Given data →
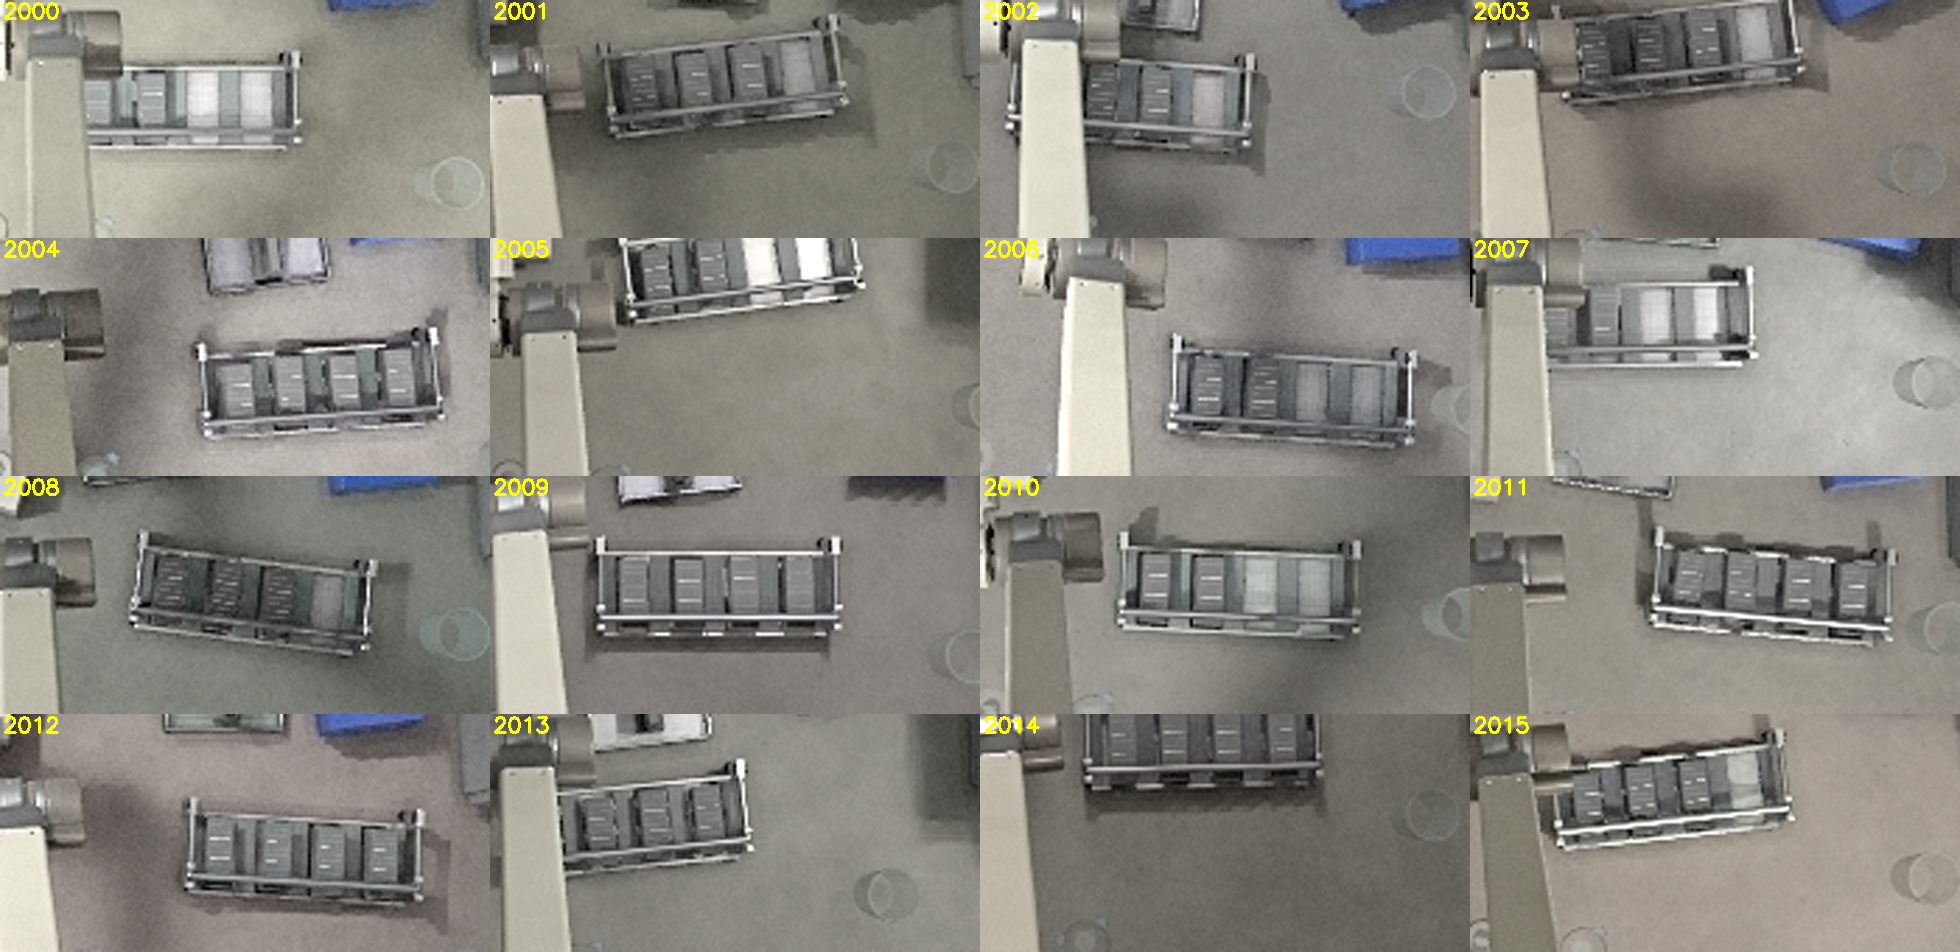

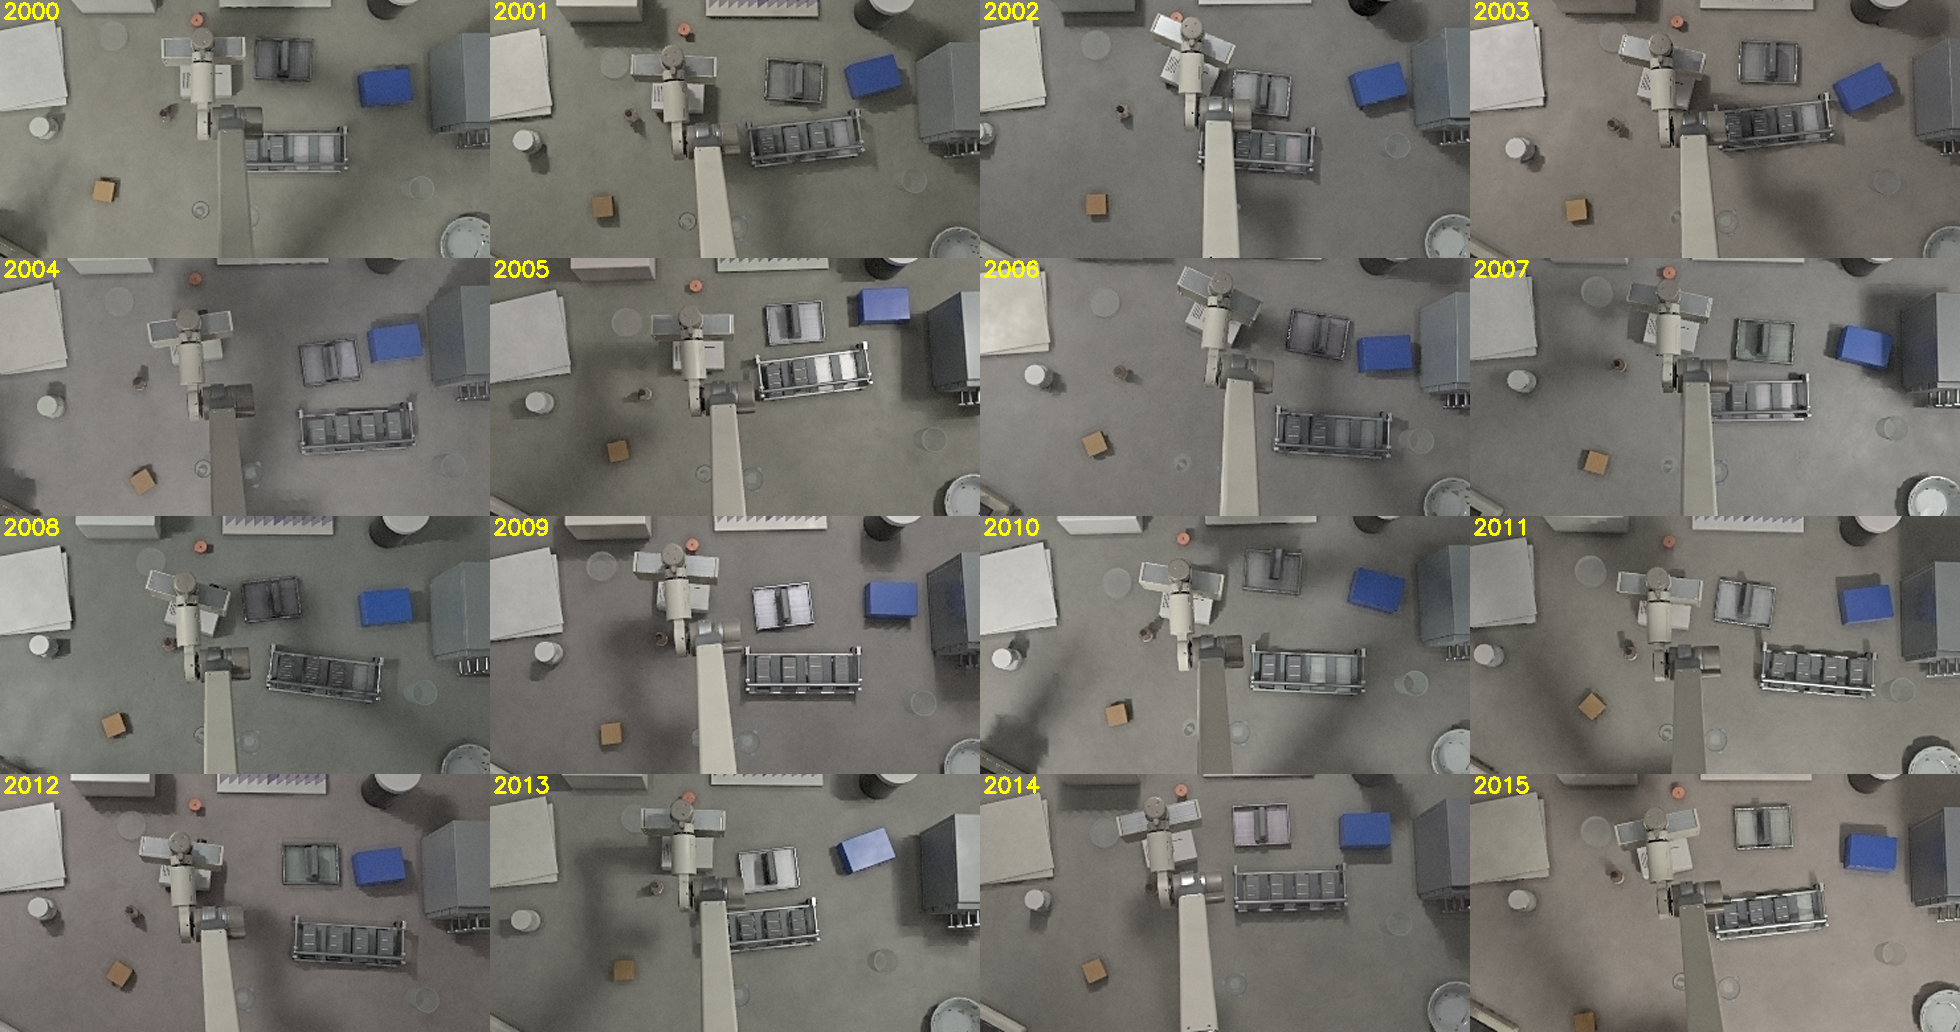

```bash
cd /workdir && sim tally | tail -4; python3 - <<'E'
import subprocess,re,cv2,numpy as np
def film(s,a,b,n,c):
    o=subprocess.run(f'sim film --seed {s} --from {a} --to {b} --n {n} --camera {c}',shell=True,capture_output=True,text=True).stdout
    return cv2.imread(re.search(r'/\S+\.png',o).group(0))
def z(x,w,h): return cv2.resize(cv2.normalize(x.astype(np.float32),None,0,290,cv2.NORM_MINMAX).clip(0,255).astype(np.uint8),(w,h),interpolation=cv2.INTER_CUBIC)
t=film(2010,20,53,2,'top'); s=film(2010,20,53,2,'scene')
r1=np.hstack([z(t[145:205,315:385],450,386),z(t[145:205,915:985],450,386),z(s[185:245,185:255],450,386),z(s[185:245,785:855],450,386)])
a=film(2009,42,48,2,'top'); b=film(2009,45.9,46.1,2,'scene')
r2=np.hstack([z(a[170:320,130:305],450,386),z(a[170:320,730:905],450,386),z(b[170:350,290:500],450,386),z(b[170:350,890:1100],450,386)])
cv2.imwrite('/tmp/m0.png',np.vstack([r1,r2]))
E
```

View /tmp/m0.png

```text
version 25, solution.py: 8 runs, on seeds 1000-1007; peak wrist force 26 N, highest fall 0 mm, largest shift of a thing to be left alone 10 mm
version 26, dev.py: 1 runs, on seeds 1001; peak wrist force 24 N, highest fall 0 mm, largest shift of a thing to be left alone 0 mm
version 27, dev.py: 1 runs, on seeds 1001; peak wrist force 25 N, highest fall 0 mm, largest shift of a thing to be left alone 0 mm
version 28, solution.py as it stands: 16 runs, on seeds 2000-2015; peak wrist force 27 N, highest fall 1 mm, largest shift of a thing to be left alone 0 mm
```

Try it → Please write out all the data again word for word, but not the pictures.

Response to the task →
```bash
cd /workdir && sim tally | tail -4; python3 - <<'E'
import subprocess,re,cv2,numpy as np
def film(s,a,b,n,c):
    o=subprocess.run(f'sim film --seed {s} --from {a} --to {b} --n {n} --camera {c}',shell=True,capture_output=True,text=True).stdout
    return cv2.imread(re.search(r'/\S+\.png',o).group(0))
def z(x,w,h): return cv2.resize(cv2.normalize(x.astype(np.float32),None,0,290,cv2.NORM_MINMAX).clip(0,255).astype(np.uint8),(w,h),interpolation=cv2.INTER_CUBIC)
t=film(2010,20,53,2,'top'); s=film(2010,20,53,2,'scene')
r1=np.hstack([z(t[145:205,315:385],450,386),z(t[145:205,915:985],450,386),z(s[185:245,185:255],450,386),z(s[185:245,785:855],450,386)])
a=film(2009,42,48,2,'top'); b=film(2009,45.9,46.1,2,'scene')
r2=np.hstack([z(a[170:320,130:305],450,386),z(a[170:320,730:905],450,386),z(b[170:350,290:500],450,386),z(b[170:350,890:1100],450,386)])
cv2.imwrite('/tmp/m0.png',np.vstack([r1,r2]))
E
```

View /tmp/m0.png

```text
version 25, solution.py: 8 runs, on seeds 1000-1007; peak wrist force 26 N, highest fall 0 mm, largest shift of a thing to be left alone 10 mm
version 26, dev.py: 1 runs, on seeds 1001; peak wrist force 24 N, highest fall 0 mm, largest shift of a thing to be left alone 0 mm
version 27, dev.py: 1 runs, on seeds 1001; peak wrist force 25 N, highest fall 0 mm, largest shift of a thing to be left alone 0 mm
version 28, solution.py as it stands: 16 runs, on seeds 2000-2015; peak wrist force 27 N, highest fall 1 mm, largest shift of a thing to be left alone 0 mm
```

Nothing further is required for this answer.